Tu te souviens que je t'avais un jour proposé une idée que j'avais intitulée « D'un petit mal, un grand bien », qui consistait à filtrer, distiller, clarifier une sauce grummeleuse, afin de récupérer un liquide clair comme du Cognac… à servir comme tel, dans un verre à liqueur, près de l'assiette.
Aujourd'hui, je propose de reprendre cette idée, mais à propos des légumes.
 
Les désastres de la basse température
 
Je suis bien certain que tu as observé que la cuisson à basse température, si elle est merveilleuse pour les viandes, fait des ravages avec les légumes : pour peu que l'on ait mis une gousse d'ail avec la viande que l'on cuit ainsi, on récupère une gousse dure, au lieu de l'avoir fondante, comme on le voudrait.
Dans mon laboratoire, j'ai exploré ce même phénomène avec des rondelles de carottes, et voici le résultat.

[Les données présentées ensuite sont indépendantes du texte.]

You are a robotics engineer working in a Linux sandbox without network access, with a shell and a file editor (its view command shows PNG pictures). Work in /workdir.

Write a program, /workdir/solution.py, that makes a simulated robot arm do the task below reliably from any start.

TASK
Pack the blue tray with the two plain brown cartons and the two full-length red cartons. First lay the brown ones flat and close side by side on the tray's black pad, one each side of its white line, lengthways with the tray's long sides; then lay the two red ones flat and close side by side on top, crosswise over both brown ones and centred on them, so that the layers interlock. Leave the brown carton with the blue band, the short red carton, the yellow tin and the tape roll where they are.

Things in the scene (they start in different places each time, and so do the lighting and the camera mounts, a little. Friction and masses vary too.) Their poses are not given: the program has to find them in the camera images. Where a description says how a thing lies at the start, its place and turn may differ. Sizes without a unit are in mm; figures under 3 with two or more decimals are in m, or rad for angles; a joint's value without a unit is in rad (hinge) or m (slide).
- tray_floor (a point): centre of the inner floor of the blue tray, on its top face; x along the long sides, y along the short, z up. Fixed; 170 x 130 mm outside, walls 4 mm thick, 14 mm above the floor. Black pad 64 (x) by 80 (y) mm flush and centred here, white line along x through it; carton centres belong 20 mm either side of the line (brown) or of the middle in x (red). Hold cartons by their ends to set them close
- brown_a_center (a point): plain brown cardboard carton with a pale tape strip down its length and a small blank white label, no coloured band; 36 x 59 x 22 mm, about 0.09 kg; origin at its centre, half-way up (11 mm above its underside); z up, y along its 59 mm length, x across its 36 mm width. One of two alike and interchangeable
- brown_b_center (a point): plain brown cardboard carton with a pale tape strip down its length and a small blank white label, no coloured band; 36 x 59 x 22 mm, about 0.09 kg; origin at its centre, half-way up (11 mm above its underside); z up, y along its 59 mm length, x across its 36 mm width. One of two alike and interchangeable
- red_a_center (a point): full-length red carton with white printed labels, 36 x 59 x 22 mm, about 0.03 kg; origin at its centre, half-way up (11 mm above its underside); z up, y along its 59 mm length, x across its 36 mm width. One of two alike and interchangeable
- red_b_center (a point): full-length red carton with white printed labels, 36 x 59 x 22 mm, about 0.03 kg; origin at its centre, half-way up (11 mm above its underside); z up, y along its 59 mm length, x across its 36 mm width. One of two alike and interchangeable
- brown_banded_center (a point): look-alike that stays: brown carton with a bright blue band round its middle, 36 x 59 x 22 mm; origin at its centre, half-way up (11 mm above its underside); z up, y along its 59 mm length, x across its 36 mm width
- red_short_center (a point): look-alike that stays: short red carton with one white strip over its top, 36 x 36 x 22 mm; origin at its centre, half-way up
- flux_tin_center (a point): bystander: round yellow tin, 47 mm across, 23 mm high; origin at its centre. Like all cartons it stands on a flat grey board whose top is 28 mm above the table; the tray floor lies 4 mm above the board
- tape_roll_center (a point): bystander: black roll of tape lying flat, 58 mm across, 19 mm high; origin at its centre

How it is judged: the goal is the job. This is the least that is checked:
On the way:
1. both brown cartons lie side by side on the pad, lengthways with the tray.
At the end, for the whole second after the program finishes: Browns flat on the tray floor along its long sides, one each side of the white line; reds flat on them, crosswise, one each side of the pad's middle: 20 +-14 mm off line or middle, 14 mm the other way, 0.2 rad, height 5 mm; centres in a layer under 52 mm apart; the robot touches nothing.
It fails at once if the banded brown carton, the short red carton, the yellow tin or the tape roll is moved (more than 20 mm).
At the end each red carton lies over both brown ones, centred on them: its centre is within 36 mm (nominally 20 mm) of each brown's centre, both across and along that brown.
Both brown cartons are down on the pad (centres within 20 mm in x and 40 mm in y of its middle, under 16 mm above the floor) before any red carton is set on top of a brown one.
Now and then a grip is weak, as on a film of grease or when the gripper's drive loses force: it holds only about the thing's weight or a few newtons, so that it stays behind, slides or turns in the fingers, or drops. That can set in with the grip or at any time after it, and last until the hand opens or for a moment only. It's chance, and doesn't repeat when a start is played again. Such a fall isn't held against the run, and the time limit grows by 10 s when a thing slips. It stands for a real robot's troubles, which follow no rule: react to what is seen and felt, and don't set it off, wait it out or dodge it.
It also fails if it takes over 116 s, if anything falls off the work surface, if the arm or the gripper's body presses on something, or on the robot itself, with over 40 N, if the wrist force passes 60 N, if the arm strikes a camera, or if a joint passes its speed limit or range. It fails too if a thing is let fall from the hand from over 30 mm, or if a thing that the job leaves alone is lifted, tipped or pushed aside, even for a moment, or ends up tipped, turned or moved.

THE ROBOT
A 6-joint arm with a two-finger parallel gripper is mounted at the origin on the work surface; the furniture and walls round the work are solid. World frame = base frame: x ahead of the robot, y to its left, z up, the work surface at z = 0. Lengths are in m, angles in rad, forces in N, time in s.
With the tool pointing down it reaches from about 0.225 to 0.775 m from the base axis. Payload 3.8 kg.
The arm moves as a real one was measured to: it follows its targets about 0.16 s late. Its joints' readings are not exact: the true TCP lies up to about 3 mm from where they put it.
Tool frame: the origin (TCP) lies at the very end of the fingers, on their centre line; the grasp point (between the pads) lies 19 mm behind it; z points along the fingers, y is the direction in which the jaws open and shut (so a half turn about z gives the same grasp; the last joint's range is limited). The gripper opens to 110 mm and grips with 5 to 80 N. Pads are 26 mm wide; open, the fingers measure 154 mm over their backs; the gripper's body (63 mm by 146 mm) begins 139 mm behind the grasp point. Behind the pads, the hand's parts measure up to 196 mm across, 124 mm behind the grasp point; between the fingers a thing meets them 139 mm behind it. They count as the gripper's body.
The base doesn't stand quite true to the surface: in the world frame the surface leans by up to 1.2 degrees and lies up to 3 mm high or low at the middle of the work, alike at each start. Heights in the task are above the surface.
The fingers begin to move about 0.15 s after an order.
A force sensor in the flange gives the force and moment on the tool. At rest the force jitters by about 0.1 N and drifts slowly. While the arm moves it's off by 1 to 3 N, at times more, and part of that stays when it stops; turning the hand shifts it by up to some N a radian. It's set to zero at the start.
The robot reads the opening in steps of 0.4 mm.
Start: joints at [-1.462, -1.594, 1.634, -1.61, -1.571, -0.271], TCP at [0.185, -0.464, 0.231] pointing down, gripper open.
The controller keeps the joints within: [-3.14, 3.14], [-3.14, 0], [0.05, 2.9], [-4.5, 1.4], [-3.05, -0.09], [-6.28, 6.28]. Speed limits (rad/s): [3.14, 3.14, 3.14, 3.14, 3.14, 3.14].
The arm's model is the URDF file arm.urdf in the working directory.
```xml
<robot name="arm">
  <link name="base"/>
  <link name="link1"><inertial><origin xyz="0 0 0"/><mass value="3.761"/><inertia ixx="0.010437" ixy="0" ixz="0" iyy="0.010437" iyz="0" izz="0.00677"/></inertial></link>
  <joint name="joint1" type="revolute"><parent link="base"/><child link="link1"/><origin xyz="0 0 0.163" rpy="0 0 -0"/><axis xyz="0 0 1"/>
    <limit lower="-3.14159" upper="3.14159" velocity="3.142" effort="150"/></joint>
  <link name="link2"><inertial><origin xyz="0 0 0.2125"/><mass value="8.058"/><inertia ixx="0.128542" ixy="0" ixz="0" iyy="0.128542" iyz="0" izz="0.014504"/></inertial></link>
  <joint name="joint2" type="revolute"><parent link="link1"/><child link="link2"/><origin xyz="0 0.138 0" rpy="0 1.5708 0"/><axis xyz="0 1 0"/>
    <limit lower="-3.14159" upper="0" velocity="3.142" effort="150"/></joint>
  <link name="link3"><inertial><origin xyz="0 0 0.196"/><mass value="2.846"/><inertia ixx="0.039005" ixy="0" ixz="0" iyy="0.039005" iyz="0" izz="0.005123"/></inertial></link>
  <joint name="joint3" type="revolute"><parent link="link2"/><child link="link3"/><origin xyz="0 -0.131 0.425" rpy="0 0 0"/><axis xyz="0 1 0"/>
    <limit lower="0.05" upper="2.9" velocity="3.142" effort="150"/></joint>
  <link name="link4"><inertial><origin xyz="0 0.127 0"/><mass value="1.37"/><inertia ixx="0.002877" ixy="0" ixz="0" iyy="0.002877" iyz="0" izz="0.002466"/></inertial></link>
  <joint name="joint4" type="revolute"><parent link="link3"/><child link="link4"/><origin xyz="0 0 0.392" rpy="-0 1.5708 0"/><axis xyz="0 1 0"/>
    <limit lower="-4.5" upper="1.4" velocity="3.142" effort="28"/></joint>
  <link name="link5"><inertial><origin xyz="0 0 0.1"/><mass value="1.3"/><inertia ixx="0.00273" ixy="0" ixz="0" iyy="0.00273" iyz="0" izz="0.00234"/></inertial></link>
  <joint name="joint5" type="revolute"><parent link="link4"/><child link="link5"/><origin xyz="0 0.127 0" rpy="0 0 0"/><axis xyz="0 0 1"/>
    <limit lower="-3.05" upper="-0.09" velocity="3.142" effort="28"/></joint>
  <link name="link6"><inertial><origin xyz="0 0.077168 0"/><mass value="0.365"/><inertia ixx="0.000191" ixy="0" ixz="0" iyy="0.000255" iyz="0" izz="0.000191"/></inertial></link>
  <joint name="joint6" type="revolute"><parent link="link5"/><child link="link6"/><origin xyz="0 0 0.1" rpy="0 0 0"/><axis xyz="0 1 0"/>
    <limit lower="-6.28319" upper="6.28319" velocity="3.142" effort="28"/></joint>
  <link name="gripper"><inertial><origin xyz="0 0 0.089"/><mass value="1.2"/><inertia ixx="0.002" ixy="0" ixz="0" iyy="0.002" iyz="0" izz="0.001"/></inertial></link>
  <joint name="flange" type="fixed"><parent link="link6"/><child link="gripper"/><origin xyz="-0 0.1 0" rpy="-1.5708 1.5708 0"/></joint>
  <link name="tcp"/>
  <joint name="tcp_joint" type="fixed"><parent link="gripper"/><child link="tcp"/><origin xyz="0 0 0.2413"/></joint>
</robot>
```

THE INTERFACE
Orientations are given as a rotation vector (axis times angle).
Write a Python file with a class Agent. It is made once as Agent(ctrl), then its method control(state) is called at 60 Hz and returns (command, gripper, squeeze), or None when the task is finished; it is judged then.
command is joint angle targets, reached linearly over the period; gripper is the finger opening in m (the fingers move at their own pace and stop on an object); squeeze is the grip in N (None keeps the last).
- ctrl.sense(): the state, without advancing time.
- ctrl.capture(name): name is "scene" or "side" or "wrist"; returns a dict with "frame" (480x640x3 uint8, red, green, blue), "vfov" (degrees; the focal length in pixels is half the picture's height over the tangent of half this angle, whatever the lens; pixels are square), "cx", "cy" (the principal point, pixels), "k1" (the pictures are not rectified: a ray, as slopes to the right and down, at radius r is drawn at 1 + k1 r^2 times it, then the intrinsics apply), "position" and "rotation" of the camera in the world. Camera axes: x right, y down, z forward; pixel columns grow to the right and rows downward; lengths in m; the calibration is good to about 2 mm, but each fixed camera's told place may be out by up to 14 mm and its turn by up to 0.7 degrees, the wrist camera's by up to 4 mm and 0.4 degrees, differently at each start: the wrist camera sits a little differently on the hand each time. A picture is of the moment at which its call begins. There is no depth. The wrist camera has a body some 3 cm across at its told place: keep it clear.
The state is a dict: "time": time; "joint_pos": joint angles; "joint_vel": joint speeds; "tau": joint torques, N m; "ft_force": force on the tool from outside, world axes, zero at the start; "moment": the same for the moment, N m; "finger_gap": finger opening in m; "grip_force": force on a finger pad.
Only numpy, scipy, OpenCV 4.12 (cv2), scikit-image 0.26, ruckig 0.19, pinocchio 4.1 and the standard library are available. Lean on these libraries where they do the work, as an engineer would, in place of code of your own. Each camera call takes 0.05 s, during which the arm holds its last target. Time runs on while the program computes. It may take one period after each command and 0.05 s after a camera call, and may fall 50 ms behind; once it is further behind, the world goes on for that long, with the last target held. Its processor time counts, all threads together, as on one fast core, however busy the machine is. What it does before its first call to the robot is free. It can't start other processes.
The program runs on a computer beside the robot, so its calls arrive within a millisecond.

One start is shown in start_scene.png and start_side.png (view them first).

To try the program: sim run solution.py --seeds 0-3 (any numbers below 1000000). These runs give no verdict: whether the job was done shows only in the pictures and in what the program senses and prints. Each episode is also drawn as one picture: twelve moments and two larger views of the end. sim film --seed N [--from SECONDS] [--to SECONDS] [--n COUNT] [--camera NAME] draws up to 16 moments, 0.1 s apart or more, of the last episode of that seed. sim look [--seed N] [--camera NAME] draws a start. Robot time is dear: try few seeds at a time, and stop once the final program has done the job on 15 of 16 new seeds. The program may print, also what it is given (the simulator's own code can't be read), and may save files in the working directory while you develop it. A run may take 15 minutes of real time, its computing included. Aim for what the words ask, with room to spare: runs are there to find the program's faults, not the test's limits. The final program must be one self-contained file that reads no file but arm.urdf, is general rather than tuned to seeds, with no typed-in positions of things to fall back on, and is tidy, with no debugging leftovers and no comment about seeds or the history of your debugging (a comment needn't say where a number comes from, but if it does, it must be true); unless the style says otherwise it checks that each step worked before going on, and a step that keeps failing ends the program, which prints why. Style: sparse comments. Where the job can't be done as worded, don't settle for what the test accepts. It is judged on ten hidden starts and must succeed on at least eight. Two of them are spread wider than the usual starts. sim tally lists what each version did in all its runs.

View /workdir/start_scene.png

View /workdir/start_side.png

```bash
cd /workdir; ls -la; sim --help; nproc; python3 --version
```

Quand on cuit des carottes dans de l'eau bouillante, pas de problème : elle s'amollissent, parce que les pectines qui tiennent enchaînées les « fibres », c'est-à-dire les molécules de cellulose, entre les cellules, sont dégradées. En gros, les cellules de carotte peuvent alors se séparer, ce qui explique que la rondelle ainsi cuite s'écrase facilement sous la fourchette, faisant une purée.

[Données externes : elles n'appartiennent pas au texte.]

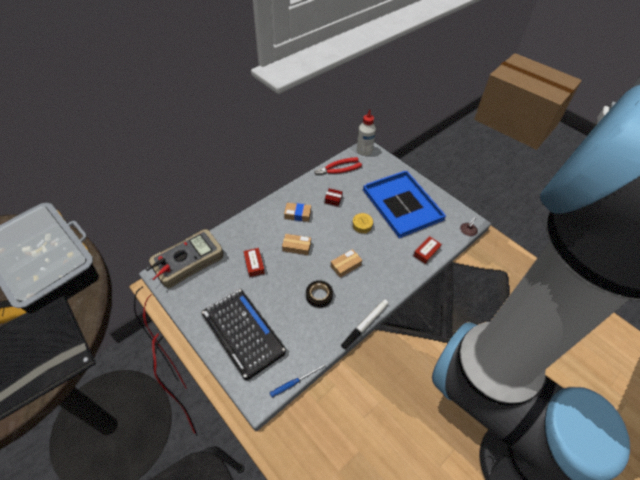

En revanche, quand on chauffe une rondelle de carotte à une température assez douce, par exemple les 50 ou 60 degrés d'une cuisson à basse température, alors des ions calcium peuvent « fuir » des cellules, et venir « ponter » les molécules de pectine : les rondelles deviennent alors très dures.
Ce qui est plus intéressant, c'est que, alors, les rondelles ainsi durcies ne s'amolliront que difficilement, quand on les cuira à une température de 100 degrés. C'est évidemment désastreux, dans la majorité des cas, mais ne peut-on en faire un grand bien ?
 
Le grand bien des cornichons
 
Si j'ai posé la question qui précède l'intertitre juste précédent, c'est évidemment que la réponse est positive, et le phénomène de durcissement est en réalité déjà utilisé par l'industrie alimentaire pour obtenir des cornichons croquants. Tu sais que les cornichons s'amollisent avec le temps, ce qui conduit ceux qui font des cornichons au vinaigre à d'abord mettre les cornichons au sel : les légumes s'affermissent, en même temps qu'ils perdent une eau qui irait diluer le vinaigre. Et les cornichons ainsi affermis restent plus fermes plus longtemps.
L'industrie alimentaire, elle, sait tremper les cornichons dans une solution de calcium, afin que, par le mécanisme de pontage expliqué plus haut, les cornichons restent fermes. Et les cuisiniers de naguère font un travail semblable quand ils mettent le vinaigre en deux fois sur les cornichons : une fois pour laisser les cornichons macérer quelques dizaines de minutes, ce qui a le même effet que pour les rondelles de carottes à basse température, puis une seconde fois pour bien stériliser les bocaux.
 
Et la nouveauté
 
Tout cela étant bien compris, que peut-on faire du phénomène de durcissement des légumes à basse température ? Donner de la fermeté à des légumes qui, sans un tel traitement, s'amollirait. Je sais que, parfois, tu mets les légumes au sel: par exemple, des dés de navet.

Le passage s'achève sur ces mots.